His hand on the handle,
He shows off his bare arm
With its red curly hairs,
And he serves up a Guinness
Or a white beer with a particular taste.
(From Pataquès, translated by Julia Simms Holderness)
Blurred
Childhood, the limits of the world
Unknown:
Thinking that you can walk on water,
That all you need to fly is a jet-propulsion bike,
Mistaking the roof of the Michelin factory
For a mammoth sled,
Believing cats can scratch you
With their pointy whiskers.
(From Vélo vole, translated by Julia Simms Holderness)
Baby Teeth
my baby teeth are wobbling
I pull them out one by one
in front of the mirror
happy to hold them in my hand
then I place them my pride
in an old glass medicine bottle with a rubber stopper
you never know
they might come in handy later on for my dentures
(From Vélo vole, translated by Julia Simms Holderness)
Elementary
My aunt likes showers
and deplores baths:
she keeps on saying, “you’re simmering in your own slime.”
As for me, slime or no, I love
the bubbles from the blue plastic dolphin with the holes plunging in the water
and I adore the foamy, white, perfumed stalactites
clinging to each of my breasts.
(From Vélo vole, translated by Julia Simms Holderness)
Glowing Night
In the train my ten-year-old boyfriend (or maybe I should say that I am his girlfriend
of the same age) sways back and forth.
The compartment: it’s late, we’re a group of six kids, and after a few songs we wind up
shutting our eyes—everyone but me, anyway—I keep mine open:
of course my boyfriend is sitting across from me.

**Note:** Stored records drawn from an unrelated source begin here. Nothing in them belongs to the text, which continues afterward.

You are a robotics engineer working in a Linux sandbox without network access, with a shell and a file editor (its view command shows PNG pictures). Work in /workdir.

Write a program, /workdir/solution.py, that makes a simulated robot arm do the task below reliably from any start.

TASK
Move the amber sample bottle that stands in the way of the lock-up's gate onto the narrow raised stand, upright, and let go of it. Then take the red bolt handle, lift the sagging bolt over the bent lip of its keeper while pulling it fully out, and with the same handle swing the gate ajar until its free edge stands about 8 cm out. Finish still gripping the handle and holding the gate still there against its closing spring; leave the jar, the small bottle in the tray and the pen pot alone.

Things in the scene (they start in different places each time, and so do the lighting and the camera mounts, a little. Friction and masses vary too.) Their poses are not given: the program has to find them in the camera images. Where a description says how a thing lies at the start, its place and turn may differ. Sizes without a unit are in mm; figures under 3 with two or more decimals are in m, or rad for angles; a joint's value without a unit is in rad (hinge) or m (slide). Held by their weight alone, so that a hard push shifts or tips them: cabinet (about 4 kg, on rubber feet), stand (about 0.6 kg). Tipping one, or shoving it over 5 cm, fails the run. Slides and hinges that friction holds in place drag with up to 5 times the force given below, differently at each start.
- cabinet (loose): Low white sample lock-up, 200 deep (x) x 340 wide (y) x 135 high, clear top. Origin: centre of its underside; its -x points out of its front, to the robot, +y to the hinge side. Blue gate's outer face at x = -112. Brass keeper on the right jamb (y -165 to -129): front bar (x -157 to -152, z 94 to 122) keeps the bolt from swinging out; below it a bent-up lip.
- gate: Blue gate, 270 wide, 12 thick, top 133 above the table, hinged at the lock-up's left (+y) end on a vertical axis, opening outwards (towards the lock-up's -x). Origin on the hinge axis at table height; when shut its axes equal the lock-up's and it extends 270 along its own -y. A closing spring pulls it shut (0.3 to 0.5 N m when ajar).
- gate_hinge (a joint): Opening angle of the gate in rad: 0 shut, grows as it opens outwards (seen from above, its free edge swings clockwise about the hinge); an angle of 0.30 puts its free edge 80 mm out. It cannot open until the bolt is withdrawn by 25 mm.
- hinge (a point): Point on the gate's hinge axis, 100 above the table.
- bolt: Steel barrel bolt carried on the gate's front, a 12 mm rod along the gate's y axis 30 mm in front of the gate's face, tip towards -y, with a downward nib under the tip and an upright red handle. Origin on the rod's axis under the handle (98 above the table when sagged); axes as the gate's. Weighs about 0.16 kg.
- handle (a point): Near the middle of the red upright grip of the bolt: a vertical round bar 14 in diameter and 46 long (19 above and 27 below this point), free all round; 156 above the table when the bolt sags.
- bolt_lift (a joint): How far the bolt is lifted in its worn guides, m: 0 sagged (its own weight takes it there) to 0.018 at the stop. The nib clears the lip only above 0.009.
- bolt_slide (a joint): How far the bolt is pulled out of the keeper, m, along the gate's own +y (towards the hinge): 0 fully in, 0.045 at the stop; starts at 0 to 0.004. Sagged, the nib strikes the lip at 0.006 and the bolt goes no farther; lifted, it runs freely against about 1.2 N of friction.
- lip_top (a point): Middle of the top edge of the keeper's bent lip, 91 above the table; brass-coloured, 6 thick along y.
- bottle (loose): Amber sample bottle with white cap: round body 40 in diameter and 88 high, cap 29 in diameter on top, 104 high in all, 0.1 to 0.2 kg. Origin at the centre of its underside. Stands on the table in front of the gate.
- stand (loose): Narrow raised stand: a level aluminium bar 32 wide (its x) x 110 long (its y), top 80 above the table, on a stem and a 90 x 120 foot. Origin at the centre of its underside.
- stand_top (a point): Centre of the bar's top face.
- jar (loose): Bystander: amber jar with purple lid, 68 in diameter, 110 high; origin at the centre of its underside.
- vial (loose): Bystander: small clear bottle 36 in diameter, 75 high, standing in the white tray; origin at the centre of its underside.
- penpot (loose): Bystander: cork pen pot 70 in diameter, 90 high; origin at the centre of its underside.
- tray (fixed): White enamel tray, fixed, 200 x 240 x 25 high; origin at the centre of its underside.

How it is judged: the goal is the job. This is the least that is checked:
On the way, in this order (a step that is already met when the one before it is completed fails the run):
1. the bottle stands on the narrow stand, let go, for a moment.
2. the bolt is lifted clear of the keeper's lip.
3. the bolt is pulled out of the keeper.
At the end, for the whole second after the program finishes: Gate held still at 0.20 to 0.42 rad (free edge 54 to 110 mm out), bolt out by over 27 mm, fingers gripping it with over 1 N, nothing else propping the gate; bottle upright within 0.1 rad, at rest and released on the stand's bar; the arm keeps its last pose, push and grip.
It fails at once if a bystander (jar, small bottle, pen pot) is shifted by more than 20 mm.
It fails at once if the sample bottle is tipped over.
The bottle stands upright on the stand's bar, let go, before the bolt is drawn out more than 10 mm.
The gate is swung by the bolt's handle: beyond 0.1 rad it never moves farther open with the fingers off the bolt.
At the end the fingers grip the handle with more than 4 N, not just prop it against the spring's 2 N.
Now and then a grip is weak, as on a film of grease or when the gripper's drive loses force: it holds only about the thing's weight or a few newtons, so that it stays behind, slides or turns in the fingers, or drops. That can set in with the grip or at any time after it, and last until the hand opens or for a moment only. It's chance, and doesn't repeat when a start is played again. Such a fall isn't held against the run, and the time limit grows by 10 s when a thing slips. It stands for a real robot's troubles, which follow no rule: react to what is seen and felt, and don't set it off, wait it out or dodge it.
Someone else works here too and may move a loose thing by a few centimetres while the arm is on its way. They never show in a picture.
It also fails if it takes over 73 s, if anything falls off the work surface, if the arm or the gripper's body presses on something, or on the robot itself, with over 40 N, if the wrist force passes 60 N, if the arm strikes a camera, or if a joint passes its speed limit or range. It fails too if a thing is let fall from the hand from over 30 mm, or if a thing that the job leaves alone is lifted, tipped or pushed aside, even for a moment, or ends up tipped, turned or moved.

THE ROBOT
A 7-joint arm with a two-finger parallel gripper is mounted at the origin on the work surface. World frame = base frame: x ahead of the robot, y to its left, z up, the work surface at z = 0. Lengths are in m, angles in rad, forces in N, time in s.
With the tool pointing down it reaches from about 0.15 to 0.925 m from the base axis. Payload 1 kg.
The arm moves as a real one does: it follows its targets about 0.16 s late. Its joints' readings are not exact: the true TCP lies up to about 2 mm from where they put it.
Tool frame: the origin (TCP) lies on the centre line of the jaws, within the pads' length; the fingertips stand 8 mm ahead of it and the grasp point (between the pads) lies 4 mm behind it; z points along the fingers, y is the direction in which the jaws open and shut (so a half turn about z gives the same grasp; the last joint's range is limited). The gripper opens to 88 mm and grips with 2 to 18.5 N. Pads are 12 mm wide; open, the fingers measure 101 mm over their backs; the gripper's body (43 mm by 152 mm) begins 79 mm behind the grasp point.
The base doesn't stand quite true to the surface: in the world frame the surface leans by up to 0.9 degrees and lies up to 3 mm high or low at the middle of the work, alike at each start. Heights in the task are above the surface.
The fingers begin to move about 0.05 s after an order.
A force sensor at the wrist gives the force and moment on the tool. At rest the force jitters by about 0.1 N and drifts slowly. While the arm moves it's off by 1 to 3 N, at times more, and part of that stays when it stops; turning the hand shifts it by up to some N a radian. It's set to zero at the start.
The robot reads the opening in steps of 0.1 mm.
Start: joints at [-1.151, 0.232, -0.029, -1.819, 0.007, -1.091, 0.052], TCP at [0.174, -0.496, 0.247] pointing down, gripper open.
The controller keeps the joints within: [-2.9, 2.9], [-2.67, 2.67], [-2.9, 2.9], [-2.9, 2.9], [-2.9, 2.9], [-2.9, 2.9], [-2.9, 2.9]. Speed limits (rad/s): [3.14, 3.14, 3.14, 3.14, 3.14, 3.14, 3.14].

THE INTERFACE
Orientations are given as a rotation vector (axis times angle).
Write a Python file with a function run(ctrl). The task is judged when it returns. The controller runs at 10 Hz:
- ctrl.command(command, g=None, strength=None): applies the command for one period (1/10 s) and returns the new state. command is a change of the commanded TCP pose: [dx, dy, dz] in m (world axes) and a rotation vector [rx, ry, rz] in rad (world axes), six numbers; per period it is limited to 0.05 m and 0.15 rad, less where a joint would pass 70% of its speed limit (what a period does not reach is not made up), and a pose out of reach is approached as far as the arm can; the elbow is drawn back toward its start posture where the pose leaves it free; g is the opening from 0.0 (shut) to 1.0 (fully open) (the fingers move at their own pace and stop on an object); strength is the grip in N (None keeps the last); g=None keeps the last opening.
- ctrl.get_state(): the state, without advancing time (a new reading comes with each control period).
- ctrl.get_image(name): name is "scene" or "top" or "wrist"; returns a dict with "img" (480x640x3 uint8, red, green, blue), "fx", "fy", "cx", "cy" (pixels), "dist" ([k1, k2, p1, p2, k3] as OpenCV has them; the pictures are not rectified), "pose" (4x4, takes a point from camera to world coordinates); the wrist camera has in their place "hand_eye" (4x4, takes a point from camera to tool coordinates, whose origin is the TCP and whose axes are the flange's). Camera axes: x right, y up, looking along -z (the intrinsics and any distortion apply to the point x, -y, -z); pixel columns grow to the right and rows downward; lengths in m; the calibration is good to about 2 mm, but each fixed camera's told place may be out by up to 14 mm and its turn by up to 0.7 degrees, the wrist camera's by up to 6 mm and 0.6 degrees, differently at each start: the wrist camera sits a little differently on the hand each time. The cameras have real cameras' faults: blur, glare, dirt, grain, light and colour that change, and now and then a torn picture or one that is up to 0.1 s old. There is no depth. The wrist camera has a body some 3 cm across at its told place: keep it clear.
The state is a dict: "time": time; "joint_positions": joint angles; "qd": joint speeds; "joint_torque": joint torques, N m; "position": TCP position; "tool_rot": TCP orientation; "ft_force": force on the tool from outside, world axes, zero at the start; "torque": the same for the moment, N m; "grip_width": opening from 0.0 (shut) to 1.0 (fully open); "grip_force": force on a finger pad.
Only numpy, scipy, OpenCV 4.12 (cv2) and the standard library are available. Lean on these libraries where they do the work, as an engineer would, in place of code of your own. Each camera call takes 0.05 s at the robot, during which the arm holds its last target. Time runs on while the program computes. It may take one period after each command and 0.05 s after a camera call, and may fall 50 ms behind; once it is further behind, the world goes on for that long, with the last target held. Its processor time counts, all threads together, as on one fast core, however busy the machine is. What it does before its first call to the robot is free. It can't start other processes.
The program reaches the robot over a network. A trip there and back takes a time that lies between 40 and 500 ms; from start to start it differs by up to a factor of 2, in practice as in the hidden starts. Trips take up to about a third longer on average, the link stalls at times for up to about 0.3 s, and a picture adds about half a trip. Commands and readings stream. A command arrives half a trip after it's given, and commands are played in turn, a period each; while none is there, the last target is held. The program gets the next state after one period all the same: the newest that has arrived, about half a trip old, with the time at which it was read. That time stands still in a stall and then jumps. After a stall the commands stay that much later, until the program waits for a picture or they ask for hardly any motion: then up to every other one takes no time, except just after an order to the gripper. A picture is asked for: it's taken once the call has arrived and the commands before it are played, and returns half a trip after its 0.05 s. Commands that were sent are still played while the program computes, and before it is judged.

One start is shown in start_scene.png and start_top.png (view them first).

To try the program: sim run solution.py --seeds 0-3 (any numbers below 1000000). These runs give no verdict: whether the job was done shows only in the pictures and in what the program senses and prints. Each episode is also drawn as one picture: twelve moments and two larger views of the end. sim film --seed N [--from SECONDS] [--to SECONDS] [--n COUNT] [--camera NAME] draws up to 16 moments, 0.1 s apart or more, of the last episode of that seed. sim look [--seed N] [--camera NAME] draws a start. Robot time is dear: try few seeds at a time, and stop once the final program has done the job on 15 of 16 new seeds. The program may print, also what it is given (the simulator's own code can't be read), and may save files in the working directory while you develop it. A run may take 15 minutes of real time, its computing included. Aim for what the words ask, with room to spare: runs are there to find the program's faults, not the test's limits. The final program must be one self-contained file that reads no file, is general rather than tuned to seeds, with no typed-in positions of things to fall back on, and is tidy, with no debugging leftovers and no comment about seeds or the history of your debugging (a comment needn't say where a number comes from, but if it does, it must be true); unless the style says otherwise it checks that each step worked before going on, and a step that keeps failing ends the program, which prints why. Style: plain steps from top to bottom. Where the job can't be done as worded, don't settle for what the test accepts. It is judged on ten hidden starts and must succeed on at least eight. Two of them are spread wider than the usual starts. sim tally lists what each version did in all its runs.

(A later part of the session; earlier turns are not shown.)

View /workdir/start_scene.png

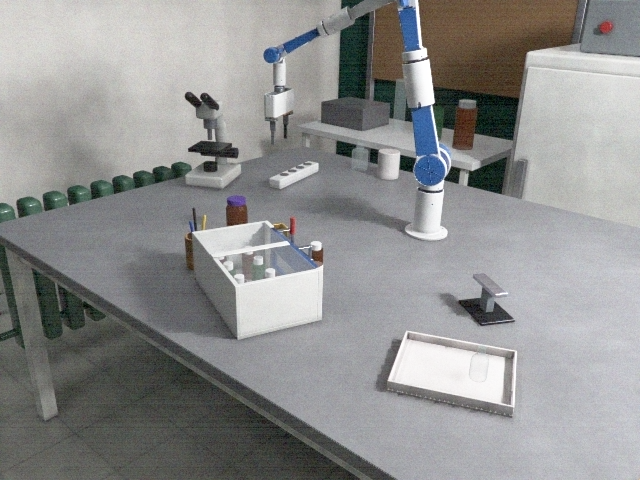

His head bowed, he drowses
in the gorgeous glow of the lights from the little stations we pass—
it flickers across his face, his hair, his shirt,
all asleep,
sitting there,
a gift for me,
and the night.
(From Vélo vole, translated by Julia Simms Holderness)
Cinema
When you come out of the Rexy,
Everything sounds louder.
It’s very dark in the Rue Marivaux.
The streetlights
Are streaming with rain.
The lava pavement is a second sky
With its yellow reflections.
I return to darkness, alone (or might as well be),
Heading straight (as it were)
Along the ever-twisting sidewalks.
My click-clacking walk takes me
To the Rue Hippolyte-Gomot;
I’m a cowgirl, a gun moll, a lady detective.
With all these shuttered houses
A setting of black stone,
The phantom city
Suggests a suspense novel,
A movie adaptation
With surround stereo sound.
(From Vélo vole, translated by Julia Simms Holderness)
Bad Rush
an accident someone dies
for no reason it’s not that
people die for a reason
when they’re sick but still
if he hadn’t taken
that road at that time
no one wants to
believe that this is a done deal
oh, if you could only rewind the
movie or better yet turn
it back two full hours
all the actors say
you’ll cut it before the stunt
but the film editor
does
not
want
to
listen
(From Vélo vole, translated by Julia Simms Holderness)
Hug
I come home
to the plain little town where I grew up,
a mountain town
with lava
and covered walkways.
I come home sort of by accident.
Everything in these streets, every bit of the sidewalk, is in my face.
I know every step, every paving stone, every gap in the shutters by heart, and each detail rushes before my eyes.
It feels like I’m walking inside a movie, it’s so weird.
I just wanted to say hello again to this place.
But how to do it?
I know how to give people a hug,
But how can I hug a whole city and take it in my arms?